Almost all of these books are very, very plot driven with minimal characterization and theme. Harsh, I know but I think fair.
What I didn’t think about until looking at Mad Scientists Club was tone.
It’s not really fair to pull the Rover Boys out since it’s well over a hundred years old and the start of the Stratemeyer Syndicate which is defined by being extruded literary product. But, man, the tone is so wooden that the engineering-style of early Avalon Hill rule books seem F. Scott Fitzgerald. Really, the only reason to read the books is as some sort of history study. I’d avoid them if I were you.

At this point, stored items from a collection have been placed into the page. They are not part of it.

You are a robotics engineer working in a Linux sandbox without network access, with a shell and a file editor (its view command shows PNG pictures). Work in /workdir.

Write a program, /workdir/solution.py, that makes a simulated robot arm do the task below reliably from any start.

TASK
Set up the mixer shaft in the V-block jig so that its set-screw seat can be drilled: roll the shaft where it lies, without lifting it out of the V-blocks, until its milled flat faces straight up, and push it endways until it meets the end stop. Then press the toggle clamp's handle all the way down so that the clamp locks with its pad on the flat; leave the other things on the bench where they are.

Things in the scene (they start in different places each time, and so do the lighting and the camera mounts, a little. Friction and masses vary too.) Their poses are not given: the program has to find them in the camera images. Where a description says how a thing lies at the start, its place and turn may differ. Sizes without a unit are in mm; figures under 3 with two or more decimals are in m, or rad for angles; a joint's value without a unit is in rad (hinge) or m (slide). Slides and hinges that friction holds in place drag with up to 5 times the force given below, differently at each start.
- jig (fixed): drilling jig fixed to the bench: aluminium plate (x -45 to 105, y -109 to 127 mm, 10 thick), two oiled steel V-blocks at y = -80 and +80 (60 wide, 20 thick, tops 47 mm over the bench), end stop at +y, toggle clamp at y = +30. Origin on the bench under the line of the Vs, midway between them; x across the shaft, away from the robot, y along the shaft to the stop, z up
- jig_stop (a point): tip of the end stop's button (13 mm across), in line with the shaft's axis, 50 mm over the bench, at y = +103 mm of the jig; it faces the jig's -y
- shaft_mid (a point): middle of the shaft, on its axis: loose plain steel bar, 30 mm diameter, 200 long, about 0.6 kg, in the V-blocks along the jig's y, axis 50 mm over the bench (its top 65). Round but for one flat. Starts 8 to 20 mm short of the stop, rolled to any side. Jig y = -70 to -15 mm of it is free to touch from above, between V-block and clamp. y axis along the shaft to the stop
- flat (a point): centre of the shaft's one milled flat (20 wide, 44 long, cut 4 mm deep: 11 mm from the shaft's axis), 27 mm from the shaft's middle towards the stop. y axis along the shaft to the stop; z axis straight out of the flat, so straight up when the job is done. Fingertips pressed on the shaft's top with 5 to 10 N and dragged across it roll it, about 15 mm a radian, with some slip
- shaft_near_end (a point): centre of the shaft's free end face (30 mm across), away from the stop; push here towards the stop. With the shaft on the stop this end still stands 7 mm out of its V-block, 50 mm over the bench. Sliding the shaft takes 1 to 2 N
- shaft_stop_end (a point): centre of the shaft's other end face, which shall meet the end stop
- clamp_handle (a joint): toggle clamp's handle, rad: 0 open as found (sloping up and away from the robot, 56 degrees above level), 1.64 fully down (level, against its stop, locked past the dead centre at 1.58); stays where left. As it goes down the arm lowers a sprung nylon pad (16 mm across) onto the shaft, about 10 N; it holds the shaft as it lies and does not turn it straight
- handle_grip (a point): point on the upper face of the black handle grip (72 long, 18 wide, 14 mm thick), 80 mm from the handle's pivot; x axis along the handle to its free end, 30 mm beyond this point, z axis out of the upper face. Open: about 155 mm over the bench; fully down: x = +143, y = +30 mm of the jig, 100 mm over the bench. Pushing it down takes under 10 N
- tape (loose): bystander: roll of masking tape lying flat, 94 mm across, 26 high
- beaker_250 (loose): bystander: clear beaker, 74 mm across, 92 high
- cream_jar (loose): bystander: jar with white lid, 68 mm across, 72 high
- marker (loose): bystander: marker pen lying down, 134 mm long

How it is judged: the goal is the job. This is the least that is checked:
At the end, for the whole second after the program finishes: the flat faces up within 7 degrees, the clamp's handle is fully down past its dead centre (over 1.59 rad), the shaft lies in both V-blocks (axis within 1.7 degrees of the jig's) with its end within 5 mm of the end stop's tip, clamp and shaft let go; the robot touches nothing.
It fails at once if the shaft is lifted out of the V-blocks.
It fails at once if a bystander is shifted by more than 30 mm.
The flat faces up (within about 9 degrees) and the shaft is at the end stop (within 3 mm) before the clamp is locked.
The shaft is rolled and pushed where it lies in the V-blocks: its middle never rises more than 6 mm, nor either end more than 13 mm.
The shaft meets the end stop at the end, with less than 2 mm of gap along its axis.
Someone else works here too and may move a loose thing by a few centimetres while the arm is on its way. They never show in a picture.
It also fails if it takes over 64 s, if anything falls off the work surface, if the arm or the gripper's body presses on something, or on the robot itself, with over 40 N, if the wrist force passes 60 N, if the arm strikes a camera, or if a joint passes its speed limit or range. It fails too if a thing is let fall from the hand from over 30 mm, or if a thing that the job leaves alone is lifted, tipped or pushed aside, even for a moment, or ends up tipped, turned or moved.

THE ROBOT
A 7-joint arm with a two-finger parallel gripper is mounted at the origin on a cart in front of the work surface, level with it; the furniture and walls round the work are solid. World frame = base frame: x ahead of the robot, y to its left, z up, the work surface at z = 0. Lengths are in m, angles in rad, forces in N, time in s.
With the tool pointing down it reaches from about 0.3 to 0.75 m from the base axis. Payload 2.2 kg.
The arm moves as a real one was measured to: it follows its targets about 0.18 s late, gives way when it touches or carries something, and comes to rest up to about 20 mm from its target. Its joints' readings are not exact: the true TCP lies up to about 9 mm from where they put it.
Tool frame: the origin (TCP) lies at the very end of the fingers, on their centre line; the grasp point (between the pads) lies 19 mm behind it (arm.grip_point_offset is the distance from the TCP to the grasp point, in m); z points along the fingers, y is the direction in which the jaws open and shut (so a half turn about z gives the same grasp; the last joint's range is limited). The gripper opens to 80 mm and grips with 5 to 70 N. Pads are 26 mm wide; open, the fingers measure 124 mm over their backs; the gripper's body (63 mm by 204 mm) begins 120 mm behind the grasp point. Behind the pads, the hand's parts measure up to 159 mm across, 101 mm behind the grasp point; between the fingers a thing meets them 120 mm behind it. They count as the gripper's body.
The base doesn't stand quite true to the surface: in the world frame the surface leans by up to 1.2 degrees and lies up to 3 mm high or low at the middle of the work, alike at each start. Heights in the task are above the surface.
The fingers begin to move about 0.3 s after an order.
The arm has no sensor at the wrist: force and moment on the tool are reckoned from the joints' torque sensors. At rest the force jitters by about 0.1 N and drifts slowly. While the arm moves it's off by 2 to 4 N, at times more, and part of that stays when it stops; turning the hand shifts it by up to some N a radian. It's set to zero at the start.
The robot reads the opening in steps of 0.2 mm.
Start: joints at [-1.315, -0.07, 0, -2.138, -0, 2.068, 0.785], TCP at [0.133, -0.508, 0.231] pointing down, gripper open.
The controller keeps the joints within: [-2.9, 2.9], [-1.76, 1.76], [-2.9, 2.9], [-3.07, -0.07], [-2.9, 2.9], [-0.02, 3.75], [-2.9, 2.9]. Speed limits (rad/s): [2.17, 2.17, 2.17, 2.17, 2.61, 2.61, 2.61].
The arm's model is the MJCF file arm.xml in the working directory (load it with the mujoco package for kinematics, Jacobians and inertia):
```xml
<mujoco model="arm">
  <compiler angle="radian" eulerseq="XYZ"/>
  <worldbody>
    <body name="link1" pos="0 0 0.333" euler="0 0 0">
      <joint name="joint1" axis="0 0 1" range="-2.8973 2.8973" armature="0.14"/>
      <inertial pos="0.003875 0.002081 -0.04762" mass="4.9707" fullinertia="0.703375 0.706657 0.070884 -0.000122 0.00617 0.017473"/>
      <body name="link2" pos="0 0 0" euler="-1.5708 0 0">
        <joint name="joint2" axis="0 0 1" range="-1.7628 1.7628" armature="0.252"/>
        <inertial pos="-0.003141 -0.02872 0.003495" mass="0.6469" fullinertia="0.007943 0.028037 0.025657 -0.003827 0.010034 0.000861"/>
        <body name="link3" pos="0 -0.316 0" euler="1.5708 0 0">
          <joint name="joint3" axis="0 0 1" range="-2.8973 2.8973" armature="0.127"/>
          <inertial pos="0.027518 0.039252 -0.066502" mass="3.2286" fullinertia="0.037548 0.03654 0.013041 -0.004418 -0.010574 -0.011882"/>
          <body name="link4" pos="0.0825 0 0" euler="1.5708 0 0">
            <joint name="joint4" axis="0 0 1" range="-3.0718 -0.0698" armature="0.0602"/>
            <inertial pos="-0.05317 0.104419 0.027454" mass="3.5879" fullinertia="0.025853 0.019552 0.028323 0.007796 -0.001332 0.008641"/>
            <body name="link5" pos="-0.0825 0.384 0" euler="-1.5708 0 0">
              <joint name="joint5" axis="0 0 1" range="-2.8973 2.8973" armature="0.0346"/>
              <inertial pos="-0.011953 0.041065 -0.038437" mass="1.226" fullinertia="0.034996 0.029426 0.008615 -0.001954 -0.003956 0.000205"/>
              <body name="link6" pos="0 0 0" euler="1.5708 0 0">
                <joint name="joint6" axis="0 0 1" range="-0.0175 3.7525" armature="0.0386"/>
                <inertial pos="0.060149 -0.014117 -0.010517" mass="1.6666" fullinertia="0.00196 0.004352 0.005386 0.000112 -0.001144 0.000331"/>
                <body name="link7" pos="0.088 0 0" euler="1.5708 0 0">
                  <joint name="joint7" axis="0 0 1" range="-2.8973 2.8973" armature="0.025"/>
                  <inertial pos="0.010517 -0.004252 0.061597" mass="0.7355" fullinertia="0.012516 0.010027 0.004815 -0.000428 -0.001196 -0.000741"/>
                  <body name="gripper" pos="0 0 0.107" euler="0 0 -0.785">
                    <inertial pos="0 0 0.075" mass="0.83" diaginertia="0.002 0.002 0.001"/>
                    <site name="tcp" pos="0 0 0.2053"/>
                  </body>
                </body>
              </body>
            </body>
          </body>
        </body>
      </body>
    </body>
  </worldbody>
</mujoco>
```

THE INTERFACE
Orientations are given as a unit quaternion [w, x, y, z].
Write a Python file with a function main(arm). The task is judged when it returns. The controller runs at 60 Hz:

In comparison, while I truly think three of the seven members of the Mad Scientists Club could have been merged into one without losing anything, the tone of the stories is wonderful. It’s casual and colloquial and slyly witty. The series has a great voice and really deserves to be more widely known. (Yeah, I’ll blog about the books sometime. STEM meets Boy Scouts meets shenanigans)
And, yes, looking at Encyclopedia Brown, I have to give that series props for tone. It’s corny as all get out with a narrator who pulls out the stops with dad jokes but it adds a lot to making logic puzzles actual stories. (Yeah, the whole point of this is really that I sold Encyclopedia Brown a bit short. But it was a fun journey)
Frankly, tone adds a lot to a wide variety of game experiences as well. I mean, just look at _anything_ in the Warhammer 40K, where the whole grim dark can run from painfully earnest to satirical to completely hysterical. Tone transforms every WH40K experience, which is cool.
But tone in gaming really deserves its own blog entry or three.